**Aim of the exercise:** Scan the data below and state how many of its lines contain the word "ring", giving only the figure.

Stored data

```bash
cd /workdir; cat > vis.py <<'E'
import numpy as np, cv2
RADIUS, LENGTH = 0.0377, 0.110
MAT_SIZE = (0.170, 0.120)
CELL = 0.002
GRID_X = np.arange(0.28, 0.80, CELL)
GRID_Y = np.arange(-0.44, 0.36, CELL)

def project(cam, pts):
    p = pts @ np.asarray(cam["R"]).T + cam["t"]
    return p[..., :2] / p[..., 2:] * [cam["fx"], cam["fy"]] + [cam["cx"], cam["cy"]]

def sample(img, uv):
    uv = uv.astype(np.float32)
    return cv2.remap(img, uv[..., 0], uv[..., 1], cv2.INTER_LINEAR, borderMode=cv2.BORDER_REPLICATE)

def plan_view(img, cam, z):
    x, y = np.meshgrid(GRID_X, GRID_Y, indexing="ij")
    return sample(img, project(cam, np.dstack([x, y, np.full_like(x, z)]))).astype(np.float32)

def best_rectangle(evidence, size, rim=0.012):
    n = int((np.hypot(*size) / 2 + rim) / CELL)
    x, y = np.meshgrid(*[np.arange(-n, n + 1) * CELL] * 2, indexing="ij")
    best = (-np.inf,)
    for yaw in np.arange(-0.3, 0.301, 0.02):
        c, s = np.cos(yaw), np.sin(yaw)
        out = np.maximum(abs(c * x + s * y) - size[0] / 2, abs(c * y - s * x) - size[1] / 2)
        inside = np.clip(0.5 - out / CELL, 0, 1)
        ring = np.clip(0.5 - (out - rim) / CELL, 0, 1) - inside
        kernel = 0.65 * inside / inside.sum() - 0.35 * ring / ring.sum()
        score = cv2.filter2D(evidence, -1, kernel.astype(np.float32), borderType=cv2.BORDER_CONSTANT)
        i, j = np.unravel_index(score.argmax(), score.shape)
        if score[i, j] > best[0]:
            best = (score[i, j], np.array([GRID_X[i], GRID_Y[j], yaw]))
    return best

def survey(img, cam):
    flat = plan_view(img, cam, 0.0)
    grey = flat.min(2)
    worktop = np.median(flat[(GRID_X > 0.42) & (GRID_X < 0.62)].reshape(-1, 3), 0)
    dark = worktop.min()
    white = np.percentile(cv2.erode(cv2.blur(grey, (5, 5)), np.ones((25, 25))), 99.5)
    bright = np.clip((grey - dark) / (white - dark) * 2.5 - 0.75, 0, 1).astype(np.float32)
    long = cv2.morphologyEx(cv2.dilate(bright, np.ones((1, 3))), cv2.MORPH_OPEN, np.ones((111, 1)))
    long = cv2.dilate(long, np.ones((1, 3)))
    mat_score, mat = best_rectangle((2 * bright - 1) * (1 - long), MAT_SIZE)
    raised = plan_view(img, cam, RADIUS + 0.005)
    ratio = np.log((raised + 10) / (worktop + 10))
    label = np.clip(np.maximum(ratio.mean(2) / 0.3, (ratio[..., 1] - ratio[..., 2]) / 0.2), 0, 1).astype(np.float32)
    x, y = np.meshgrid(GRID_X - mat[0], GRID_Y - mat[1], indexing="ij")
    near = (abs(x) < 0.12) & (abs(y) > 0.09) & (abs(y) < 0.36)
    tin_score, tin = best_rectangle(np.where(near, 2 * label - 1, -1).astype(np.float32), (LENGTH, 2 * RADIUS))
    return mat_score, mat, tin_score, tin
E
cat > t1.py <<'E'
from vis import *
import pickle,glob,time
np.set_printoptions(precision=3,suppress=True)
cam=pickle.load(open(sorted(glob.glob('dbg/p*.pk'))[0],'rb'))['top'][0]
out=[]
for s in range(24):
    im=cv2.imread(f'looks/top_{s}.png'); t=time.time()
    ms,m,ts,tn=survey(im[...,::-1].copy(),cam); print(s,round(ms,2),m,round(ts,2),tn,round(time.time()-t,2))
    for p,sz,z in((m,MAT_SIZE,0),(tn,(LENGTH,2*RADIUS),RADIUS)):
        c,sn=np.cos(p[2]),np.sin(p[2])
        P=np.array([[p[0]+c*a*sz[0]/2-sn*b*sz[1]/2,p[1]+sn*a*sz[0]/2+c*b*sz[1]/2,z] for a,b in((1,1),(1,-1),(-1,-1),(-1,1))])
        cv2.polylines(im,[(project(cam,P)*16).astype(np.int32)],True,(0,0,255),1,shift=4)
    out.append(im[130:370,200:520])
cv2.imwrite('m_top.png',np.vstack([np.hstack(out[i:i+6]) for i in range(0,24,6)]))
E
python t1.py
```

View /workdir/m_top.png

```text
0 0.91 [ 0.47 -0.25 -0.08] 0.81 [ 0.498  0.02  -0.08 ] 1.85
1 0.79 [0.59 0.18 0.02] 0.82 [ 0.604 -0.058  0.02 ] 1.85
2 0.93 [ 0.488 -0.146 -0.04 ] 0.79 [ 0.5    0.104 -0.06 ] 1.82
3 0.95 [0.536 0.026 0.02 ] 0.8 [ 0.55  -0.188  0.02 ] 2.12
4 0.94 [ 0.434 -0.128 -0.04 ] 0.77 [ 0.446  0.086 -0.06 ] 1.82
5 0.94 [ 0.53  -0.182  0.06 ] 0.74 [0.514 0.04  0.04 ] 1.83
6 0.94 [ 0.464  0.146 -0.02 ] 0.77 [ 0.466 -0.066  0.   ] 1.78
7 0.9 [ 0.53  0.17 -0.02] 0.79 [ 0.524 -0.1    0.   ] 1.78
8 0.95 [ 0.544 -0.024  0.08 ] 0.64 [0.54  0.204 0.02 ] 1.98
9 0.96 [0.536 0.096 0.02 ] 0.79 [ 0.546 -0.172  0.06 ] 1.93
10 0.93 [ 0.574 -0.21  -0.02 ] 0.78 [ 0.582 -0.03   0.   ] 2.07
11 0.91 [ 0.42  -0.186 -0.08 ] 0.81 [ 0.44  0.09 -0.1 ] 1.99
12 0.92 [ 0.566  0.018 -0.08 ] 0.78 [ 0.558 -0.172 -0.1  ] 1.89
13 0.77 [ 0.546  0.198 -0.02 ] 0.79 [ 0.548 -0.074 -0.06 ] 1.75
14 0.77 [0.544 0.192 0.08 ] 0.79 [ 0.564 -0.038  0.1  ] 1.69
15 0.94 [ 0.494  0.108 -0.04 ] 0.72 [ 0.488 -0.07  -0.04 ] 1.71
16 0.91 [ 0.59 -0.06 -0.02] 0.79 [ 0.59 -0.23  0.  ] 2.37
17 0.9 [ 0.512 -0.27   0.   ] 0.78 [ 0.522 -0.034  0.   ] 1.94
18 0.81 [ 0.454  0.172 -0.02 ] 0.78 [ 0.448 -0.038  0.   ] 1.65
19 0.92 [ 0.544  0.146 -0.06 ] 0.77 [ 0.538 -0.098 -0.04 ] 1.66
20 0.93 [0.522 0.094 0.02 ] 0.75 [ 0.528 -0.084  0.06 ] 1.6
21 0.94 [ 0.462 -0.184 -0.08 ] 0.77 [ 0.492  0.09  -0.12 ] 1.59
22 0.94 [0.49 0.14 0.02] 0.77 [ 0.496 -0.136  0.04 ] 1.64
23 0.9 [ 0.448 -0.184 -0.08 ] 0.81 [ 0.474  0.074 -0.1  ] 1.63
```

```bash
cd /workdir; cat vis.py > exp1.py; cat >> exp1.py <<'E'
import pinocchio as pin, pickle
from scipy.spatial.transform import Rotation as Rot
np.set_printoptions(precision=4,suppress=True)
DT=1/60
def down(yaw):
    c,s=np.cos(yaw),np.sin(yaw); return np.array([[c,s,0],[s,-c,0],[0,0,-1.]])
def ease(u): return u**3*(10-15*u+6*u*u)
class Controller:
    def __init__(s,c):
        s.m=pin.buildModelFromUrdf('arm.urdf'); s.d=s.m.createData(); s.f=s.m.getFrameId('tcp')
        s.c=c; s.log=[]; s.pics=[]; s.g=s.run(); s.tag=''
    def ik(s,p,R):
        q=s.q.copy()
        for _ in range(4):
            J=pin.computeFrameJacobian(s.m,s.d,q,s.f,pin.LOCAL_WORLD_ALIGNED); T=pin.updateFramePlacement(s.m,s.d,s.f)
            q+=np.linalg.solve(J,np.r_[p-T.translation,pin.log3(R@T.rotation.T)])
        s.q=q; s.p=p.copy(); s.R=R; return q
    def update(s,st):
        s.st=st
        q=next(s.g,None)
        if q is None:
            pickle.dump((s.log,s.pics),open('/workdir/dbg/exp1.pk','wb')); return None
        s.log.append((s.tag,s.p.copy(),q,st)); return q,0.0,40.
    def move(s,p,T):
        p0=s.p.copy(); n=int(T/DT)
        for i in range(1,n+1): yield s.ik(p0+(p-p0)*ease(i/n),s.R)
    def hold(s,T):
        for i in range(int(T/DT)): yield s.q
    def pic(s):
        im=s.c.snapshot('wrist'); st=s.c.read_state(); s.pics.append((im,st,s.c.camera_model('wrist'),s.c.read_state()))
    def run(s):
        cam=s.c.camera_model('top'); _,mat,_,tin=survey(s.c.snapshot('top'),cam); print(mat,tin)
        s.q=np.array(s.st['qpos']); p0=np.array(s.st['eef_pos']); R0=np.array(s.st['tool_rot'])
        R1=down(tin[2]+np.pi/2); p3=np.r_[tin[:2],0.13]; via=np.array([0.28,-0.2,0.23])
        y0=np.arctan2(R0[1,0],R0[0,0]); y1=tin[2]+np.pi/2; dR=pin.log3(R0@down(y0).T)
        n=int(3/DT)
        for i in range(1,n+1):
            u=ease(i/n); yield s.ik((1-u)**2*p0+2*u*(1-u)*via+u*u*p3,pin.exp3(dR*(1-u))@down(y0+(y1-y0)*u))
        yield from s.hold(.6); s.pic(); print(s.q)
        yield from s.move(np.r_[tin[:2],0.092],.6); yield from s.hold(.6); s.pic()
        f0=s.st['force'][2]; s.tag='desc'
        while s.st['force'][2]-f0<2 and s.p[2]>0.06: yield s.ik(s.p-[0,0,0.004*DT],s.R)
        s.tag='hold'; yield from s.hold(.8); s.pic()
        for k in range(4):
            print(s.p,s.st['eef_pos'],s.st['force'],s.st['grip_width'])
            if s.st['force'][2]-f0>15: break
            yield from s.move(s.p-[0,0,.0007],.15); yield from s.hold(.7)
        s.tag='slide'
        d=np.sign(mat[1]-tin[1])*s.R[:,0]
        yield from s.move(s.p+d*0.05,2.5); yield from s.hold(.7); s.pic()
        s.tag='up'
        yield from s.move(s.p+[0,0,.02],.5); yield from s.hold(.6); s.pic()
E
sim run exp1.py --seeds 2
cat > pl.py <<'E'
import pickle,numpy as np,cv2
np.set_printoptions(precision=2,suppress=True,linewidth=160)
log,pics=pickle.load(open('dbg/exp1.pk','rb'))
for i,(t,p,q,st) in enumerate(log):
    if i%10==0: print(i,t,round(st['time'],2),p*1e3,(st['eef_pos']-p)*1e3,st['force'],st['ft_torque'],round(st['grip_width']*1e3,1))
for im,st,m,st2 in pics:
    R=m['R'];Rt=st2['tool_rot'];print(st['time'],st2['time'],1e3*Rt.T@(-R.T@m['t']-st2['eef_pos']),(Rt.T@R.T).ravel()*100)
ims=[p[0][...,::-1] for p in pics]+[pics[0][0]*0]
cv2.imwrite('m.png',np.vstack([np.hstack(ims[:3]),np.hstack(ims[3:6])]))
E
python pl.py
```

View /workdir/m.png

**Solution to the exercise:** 2